Matters of Consequence by Copthorne Macdonald
Reviewed by Tom Lombardo

Creator and editor of The Wisdom Page on the World Wide Web, Copthorne Macdonald presents an integrative vision of important ideas of the past, contemporary issues and trends of today, and a philosophy and action plan for future in his book, Matters of Consequence: Creating a Meaningful Life and a World That Works. He attempts to pull together the subjective and objective, science and spirituality, theory and practice, fact and ethical value, and philosophy with politics and economics into a comprehensive proposal for how to transform our present world into a “wisdom culture” for tomorrow. Many of his ideas resonate with other theories of the future, including those of Ken Wilber, Paul Ray, Barbara Marx Hubbard, Eastern philosophy, and Holistic Evolution. Macdonald is especially concerned with facilitating both a global social movement and a transformation of individual lives.

The central theme in Macdonald’s writings is wisdom. In his earlier book, Toward Wisdom, he states that the development of wisdom is critical to the creation of a better world in the future and that the lack of wisdom and its application is the main cause of contemporary world problems. According to Macdonald, wisdom is a complex, multifaceted set of capacities. It is a holistic quality reflecting the total psychological make-up of a person. He highlights certain key features of wisdom, such as a reality- seeking attitude (a desire to know), a non-reactive mode of behavior and acceptance of reality, a holistic perspective that goes beyond the immediate here and now and the personal, a realization of the oneness of reality, and a disposition to act for the benefit of others and the whole. The wise person sees things clearly, is prudent in action, possesses a deep understanding of the human/cosmic relationship, and, through the application of wisdom to life, achieves happiness and peace of mind. Macdonald also argues that the self-actualizing personalities described by the psychologist Abraham Maslow are paradigm examples of the wise person. Maslow describes self-actualizing individuals as creative, inner-directed, detached, more concerned with things outside themselves, able to give love, and living by a unique set of values, including truth, playfulness, beauty, and self-sufficiency.

In Matters of Consequence Macdonald focuses on “deep understanding,” which is a particular kind of wisdom. Deep understanding has three fundamental components: A comprehensive intellectual understanding of reality, an inner directed and intuitive self-awareness and understanding, and a capacity for significant “doing” or action. The first two components roughly correspond to scientific and spiritual-psychological perspectives on reality – the objective and the subjective – and, according to Macdonald, both are necessary for deep understanding and, consequently, wisdom.
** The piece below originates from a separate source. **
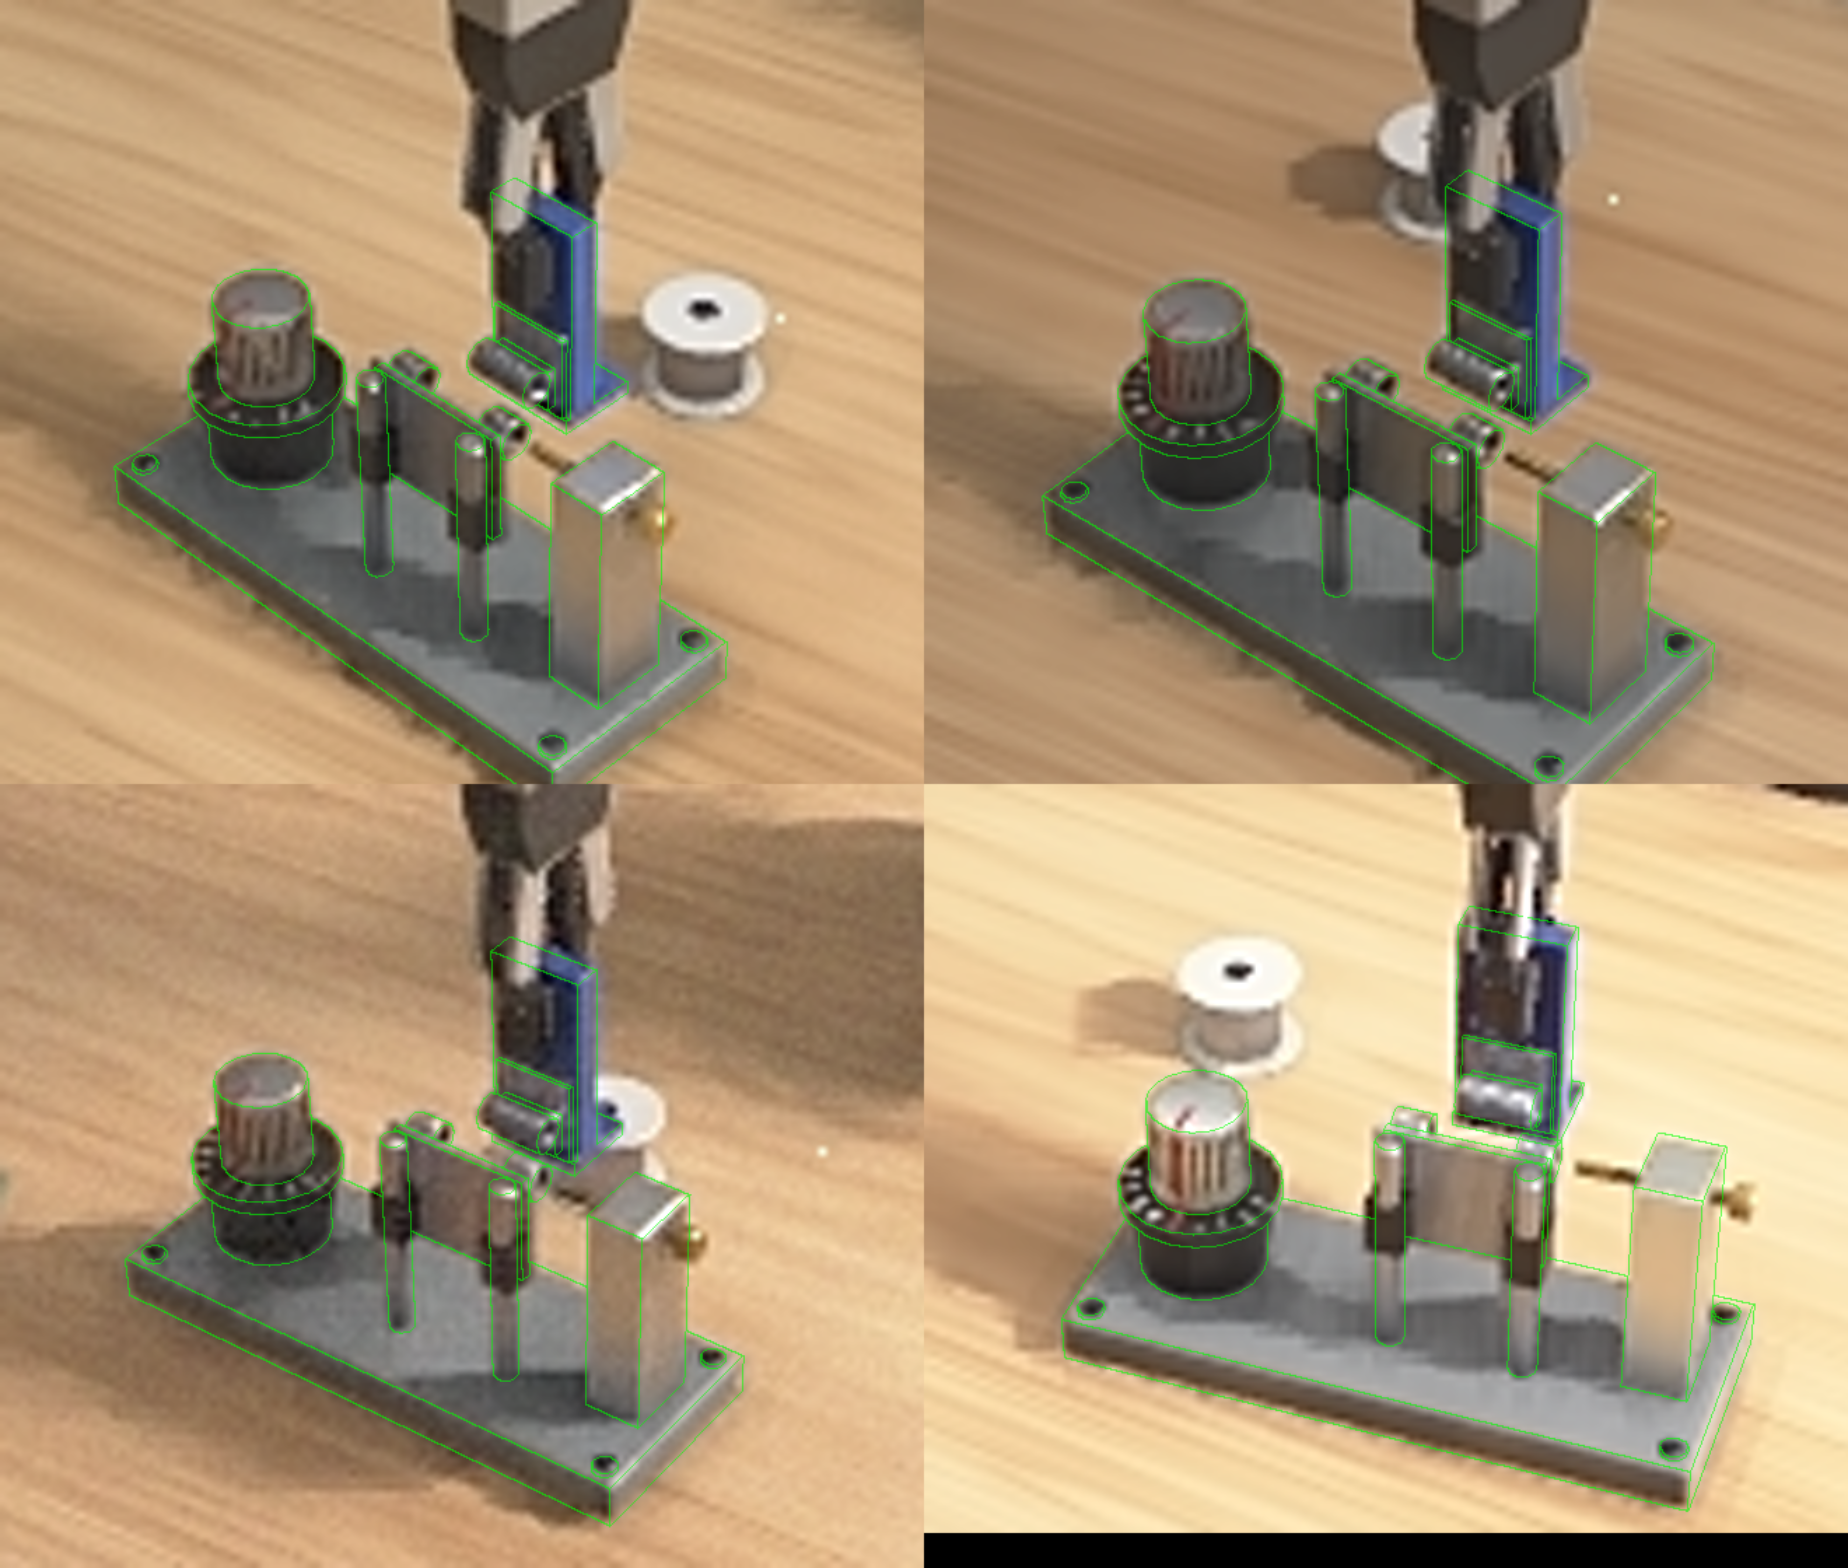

He believes that the insights acquired through these two perspectives can be aligned and integrated into a coherent whole – science and spirituality are not incompatible. For Macdonald, science in general provides answers to factual questions, whereas spirituality provides answers to questions of meaning and ethics. But he also repeatedly states that a deep understanding of the subjective and the objective realms will lead individuals to insight regarding what is ethically correct and what needs to be done to improve the world – a deep understanding of “fact” generates an understanding of value and a call to action. Macdonald connects this theory of deep understanding with the future in arguing that the pervasive development across all humanity of deep understanding (and consequently wisdom) is the next step in human evolution.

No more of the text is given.